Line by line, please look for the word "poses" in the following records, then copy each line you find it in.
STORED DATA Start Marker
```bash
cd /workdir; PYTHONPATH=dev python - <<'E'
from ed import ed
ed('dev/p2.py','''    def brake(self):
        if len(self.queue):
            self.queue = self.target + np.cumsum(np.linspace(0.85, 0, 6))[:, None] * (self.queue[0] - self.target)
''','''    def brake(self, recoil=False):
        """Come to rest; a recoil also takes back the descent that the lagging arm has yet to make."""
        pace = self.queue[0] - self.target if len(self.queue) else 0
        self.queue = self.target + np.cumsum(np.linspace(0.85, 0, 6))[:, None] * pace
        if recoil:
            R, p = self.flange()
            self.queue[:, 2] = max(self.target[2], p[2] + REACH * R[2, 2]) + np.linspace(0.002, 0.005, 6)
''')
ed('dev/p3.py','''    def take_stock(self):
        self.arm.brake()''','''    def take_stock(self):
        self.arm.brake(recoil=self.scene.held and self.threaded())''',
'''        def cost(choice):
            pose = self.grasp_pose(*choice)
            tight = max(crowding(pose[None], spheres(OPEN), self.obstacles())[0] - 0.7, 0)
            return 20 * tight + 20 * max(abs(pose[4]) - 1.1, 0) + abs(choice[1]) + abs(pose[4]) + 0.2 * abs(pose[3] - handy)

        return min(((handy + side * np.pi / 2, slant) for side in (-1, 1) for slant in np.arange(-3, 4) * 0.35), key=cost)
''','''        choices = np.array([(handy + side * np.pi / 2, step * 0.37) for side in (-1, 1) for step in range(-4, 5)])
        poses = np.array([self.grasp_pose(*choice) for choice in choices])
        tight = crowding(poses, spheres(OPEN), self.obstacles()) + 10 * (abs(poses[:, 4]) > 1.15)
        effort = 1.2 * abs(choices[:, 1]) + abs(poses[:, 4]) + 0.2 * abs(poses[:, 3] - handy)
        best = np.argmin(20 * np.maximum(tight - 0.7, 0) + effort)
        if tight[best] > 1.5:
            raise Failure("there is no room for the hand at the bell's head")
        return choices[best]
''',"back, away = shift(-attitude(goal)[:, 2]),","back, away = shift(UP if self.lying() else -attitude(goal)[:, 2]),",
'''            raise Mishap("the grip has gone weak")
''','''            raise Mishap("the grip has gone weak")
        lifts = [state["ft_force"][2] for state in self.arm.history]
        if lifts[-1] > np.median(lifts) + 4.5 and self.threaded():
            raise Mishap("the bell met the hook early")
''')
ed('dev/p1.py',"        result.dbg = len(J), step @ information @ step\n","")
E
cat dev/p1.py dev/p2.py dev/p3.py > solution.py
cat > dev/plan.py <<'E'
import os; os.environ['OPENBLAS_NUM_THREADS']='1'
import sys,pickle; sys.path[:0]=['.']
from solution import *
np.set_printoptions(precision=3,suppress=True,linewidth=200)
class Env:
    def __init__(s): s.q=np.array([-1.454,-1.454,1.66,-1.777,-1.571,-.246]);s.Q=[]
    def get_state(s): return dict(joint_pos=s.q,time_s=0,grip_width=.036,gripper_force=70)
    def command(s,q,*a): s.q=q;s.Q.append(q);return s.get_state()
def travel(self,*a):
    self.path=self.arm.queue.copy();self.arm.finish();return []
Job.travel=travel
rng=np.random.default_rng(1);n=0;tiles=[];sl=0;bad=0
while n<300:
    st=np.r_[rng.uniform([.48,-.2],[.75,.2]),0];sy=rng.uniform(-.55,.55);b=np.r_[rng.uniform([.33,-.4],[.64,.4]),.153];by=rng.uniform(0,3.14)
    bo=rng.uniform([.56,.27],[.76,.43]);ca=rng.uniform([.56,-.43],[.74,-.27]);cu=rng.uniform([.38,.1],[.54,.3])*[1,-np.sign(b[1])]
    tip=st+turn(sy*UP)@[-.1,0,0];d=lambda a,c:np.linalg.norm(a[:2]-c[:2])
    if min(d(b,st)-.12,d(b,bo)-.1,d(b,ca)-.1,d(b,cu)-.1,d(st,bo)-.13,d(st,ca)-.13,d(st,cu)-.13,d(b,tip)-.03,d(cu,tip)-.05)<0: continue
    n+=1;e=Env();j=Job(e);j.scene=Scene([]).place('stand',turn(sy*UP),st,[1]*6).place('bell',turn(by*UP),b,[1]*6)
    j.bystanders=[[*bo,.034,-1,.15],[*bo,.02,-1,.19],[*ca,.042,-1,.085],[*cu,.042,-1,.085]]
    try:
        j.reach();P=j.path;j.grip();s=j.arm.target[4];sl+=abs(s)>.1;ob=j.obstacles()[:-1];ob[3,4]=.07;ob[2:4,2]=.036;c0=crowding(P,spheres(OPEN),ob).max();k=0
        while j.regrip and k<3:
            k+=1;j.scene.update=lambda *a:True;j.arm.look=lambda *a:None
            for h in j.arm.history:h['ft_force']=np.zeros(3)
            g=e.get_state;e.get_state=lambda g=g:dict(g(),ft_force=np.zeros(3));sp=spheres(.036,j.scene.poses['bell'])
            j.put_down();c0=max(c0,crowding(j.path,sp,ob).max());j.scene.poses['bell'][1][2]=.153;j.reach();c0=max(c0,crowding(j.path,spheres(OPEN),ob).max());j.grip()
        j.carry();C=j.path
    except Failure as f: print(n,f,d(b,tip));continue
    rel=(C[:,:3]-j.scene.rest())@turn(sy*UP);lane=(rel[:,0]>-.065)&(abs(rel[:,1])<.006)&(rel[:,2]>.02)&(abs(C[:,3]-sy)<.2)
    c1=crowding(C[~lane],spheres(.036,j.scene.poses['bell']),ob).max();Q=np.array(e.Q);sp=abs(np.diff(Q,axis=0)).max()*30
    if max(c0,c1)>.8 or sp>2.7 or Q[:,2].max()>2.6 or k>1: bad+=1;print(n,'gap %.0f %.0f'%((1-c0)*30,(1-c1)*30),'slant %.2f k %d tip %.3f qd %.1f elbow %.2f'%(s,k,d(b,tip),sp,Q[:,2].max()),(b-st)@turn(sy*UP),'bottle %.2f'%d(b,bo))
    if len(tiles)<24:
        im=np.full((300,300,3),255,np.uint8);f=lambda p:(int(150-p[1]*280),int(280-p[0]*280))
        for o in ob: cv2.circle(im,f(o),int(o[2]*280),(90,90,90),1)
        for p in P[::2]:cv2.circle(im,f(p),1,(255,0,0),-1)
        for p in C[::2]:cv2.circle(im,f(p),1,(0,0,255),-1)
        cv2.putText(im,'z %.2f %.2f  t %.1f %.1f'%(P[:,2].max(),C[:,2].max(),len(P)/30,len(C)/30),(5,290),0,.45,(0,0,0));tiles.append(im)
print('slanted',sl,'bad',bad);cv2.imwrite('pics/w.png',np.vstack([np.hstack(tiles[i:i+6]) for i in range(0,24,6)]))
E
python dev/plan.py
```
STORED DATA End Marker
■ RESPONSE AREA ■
        poses = np.array([self.grasp_pose(*choice) for choice in choices])
        tight = crowding(poses, spheres(OPEN), self.obstacles()) + 10 * (abs(poses[:, 4]) > 1.15)
        effort = 1.2 * abs(choices[:, 1]) + abs(poses[:, 4]) + 0.2 * abs(poses[:, 3] - handy)
            g=e.get_state;e.get_state=lambda g=g:dict(g(),ft_force=np.zeros(3));sp=spheres(.036,j.scene.poses['bell'])
            j.put_down();c0=max(c0,crowding(j.path,sp,ob).max());j.scene.poses['bell'][1][2]=.153;j.reach();c0=max(c0,crowding(j.path,spheres(OPEN),ob).max());j.grip()
    c1=crowding(C[~lane],spheres(.036,j.scene.poses['bell']),ob).max();Q=np.array(e.Q);sp=abs(np.diff(Q,axis=0)).max()*30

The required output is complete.